Он так тосковал по Китаю, что задумывался, имеет ли теперь хоть что-нибудь хоть какой-нибудь смысл, кроме возвращенья туда. Китайские власти в последнее время стали терпимей. Позволяют работать священникам, пока те стараются, чтоб их учение не вступало в конфликт с официальной философией. Конечно, священник по сути своей – вопиющий свидетель против коммунистической метафизики; иначе он ничто. Но Жорж Лафорг цеплялся за надежду. Все равно есть возможность опять очутиться в холодных горах с невероятными звездами, в безумном и логичном мире китайских крестьян. Франция не имела для него значения. Время от времени европейцы приглашали его пообедать, угощали фаршированными баклажанами, луковым супом и «Нюи Сен-Жорж», хорошим, по их мнению, кофе. Рассуждали, захлебываясь, о Нормандии, о Золотом Береге, о заведеньицах на Левом берегу. Проигрывали ему пластинки с музыкой французских кабаре. Признавались на смешном французском, перемешанном с малайским (оба языка чужие, оба в одном купе, легко смешиваются), в ностальгии по Франции, что слегка его забавляло, сильно утомляло, нисколько не умиляло. Теперь он редко получал приглашения в дома массового производства, принадлежащие Министерству общественных работ.
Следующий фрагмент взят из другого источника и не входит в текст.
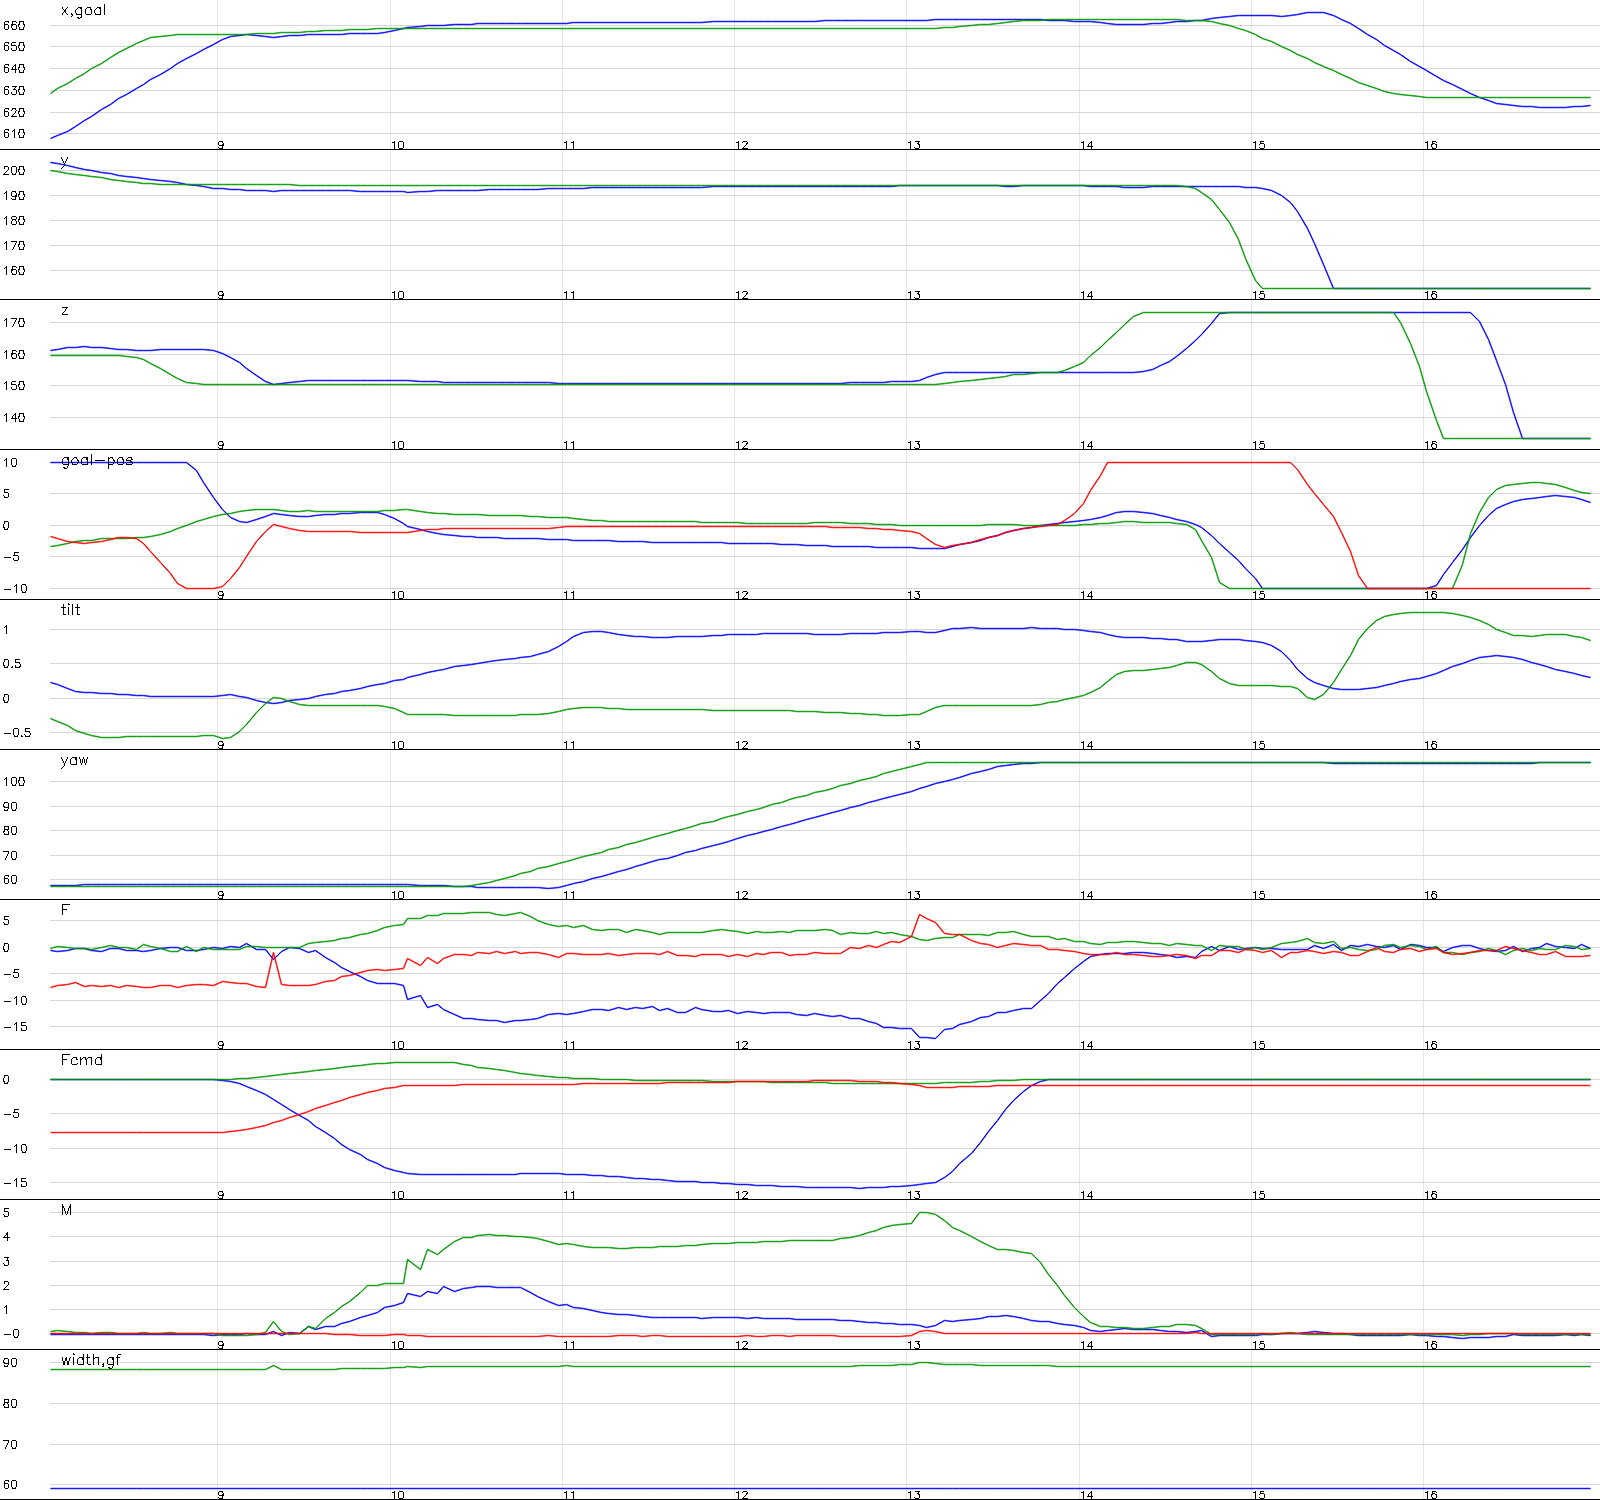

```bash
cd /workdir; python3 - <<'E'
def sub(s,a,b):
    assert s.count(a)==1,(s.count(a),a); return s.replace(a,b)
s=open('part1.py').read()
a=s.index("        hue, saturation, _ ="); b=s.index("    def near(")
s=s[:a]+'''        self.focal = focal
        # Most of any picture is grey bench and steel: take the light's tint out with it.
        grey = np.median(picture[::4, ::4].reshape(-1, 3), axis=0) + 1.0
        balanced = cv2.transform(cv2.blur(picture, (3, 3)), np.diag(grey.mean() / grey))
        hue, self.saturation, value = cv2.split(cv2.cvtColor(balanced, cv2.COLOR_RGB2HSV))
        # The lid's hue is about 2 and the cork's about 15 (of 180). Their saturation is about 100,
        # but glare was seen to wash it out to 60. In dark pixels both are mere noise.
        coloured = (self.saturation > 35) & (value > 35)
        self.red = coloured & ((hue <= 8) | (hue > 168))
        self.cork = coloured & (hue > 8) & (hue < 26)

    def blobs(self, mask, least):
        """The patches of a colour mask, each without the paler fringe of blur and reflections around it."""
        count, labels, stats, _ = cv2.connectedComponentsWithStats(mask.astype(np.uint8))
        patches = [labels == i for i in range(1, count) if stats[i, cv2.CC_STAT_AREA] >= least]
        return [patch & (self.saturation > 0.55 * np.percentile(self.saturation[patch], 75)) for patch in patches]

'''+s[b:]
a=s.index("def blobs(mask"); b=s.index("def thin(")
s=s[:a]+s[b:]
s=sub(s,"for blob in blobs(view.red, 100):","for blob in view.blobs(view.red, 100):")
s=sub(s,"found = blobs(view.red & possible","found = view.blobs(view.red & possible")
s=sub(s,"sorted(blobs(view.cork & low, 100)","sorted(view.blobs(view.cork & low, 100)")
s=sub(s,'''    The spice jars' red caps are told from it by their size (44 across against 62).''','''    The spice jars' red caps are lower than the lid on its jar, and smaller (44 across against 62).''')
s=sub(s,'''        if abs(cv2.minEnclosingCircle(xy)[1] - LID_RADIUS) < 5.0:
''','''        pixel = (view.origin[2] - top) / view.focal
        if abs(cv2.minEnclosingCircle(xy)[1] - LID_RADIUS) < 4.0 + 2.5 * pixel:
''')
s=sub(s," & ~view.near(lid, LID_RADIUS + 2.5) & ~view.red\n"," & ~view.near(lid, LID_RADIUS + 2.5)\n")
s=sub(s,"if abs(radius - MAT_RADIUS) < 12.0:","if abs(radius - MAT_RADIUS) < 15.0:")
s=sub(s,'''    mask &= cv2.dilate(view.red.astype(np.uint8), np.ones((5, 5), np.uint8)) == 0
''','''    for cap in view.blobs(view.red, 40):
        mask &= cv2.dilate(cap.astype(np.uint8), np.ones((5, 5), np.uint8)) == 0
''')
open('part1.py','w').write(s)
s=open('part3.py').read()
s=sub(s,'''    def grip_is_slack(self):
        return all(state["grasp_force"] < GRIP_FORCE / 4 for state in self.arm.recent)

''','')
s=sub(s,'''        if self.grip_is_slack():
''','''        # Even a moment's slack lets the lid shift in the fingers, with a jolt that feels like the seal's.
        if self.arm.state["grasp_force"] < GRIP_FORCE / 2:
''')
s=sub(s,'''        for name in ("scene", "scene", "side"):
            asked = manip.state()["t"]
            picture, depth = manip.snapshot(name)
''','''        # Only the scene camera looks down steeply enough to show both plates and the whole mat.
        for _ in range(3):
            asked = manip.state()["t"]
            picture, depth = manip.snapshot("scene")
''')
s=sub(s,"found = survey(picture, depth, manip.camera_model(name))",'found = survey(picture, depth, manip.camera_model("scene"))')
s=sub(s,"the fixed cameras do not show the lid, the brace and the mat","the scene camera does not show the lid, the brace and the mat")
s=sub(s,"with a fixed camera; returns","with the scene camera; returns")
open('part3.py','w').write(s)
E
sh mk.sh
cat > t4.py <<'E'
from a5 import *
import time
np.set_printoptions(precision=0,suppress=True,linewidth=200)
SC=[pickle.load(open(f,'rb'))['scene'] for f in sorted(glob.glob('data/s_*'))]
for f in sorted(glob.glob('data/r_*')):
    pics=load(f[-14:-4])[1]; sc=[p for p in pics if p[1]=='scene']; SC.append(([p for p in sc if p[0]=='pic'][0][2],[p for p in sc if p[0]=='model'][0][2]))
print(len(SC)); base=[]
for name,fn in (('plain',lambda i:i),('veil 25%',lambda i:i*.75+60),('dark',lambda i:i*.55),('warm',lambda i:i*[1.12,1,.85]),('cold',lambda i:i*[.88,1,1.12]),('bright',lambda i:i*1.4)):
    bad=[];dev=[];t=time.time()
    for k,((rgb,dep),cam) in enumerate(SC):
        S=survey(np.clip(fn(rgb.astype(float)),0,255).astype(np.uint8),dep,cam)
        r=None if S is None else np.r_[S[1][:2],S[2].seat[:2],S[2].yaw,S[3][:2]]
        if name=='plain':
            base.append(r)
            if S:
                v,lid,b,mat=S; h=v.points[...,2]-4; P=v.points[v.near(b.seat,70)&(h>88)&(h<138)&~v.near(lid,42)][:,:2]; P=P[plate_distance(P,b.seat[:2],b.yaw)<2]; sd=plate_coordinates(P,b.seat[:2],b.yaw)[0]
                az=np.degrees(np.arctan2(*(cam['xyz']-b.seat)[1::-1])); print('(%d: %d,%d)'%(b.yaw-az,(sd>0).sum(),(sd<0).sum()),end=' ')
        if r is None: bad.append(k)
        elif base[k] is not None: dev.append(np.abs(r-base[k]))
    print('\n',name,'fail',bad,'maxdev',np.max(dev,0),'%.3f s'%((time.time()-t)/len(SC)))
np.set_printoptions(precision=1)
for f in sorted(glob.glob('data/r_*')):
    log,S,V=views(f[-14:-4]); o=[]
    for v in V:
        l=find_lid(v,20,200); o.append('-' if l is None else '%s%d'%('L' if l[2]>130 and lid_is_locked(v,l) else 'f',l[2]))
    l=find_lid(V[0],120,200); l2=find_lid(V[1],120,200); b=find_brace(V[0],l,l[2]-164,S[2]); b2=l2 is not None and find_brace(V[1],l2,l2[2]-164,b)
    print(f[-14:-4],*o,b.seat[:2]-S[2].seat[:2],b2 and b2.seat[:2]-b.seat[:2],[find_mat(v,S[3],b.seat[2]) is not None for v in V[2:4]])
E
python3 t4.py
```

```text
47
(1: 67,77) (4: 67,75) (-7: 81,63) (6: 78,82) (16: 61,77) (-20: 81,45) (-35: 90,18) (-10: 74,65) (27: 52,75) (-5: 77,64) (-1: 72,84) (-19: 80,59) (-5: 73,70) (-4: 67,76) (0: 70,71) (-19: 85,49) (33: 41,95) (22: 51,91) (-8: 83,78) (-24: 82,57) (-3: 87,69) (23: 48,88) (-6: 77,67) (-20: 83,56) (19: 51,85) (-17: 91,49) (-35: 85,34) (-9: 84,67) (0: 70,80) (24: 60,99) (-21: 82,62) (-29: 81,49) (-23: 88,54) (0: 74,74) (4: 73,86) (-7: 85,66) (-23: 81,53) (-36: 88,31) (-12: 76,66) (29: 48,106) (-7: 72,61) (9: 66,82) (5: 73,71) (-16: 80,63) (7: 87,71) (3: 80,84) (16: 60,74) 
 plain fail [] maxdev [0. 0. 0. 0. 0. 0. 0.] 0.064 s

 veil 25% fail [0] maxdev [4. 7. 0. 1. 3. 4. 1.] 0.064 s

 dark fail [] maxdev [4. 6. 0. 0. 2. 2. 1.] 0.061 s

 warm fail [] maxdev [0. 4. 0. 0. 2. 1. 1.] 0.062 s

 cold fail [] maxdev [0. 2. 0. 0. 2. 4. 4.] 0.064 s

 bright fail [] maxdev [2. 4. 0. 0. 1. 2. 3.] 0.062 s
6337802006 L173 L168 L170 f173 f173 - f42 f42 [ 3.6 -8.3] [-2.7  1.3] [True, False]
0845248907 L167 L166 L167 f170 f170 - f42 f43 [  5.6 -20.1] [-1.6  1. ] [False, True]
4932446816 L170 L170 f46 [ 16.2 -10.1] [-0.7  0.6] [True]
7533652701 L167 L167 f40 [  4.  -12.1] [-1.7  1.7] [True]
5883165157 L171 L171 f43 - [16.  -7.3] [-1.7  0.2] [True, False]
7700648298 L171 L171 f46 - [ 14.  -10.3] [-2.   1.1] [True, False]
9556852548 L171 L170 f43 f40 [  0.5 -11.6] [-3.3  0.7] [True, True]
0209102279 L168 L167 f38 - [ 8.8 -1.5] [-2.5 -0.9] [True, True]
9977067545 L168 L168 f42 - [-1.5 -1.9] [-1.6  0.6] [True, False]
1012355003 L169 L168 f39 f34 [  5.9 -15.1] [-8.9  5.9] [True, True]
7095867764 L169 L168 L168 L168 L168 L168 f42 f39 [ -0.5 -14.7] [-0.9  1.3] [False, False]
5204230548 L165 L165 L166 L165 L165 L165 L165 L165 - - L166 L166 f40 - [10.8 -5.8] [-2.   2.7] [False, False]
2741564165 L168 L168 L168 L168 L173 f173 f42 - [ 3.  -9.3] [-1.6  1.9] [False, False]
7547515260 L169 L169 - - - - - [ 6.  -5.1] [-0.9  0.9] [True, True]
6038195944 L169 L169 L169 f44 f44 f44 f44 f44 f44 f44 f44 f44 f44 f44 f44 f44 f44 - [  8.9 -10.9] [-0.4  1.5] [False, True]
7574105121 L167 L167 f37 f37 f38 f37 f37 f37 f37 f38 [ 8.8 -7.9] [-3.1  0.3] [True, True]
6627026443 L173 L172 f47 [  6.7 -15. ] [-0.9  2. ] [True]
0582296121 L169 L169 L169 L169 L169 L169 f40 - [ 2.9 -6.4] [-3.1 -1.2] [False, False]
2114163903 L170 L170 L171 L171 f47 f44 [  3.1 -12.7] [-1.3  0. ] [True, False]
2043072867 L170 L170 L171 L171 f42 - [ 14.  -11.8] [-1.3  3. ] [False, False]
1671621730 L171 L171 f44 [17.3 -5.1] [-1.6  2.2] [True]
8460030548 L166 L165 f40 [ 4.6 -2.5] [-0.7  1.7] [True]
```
Обедал с китайцами, беседовал с детьми, многие из которых учили язык мандаринов в школе. А еще у него был друг англичанин, Руперт Хардман.
– Наверно, – сказал он, накрывая на стол, ставя соевый соус, – наверно, я все вообще неправильно делаю. Надо было сказать тебе, я – голос Церкви, а он есть глас Божий; велеть пасть на колени и каяться. Потом ты себя чувствовал бы гораздо счастливей.
– Совершенно верно. Знаю, я не буду счастлив.
– И все же решился.
– У меня дело есть. Я юрист. Должен делать свое дело. Fie могу его делать с грузом долгов, не имея конторы. Все просто. Если б ты мне показал симпатичную богатую китайскую вдову, легче было бы, но… Что ж, приходится брать то, что есть.
– Не пойму. У тебя хорошая квалификация. Ты уже должен был разбогатеть. Юристы в этой стране много денег получают.
– Во всем Редшо и Табб виноваты. Пригласили меня работать в Сингапуре. Мошенники, а я об этом узнал слишком поздно. А условие репатриации не предусмотрено. Пришлось уйти из принципа и остаться в Малайе. Просто денег не хватило уехать домой.
– По-моему, забавно. Ты из фирмы ушел ради очень высоких принципов, а теперь сам обращаешься к самым низким принципам.
– Но там речь шла о профессиональной чести.
– Теперь ты ставишь профессиональную честь выше Бога. – Жорж Лафорг устыдился таких своих слов. Громкие слова в его устах становились пустыми. Для Хардмана хоть честь служила соблазном, а для пего самого просто горы да нечестивые смешные крестьяне. Тут святой Павел прав. Лучше не родиться. Но тогда он был Савлом. Или это кто-то другой сказал? Надо бы посмотреть, но посмотреть негде. И выбросил это из головы.
– Я разбогатею, – объявил Хардман. – Верну ей все деньги. А потом произнесу магическую формулу развода.
– Оставив на улице еще одну разведенную.
– Ей никогда не придется идти на улицу.
– Добро и зло так жутко перемешаны, – молвил Жорж Лафорг. – Я понял, что лучше об этом не думать. Предпочитаю думать о Конфуции и о человеческой чистосердечности. Ну, садись, ешь. Боюсь, придется пить теплую воду. У меня нет холодильника.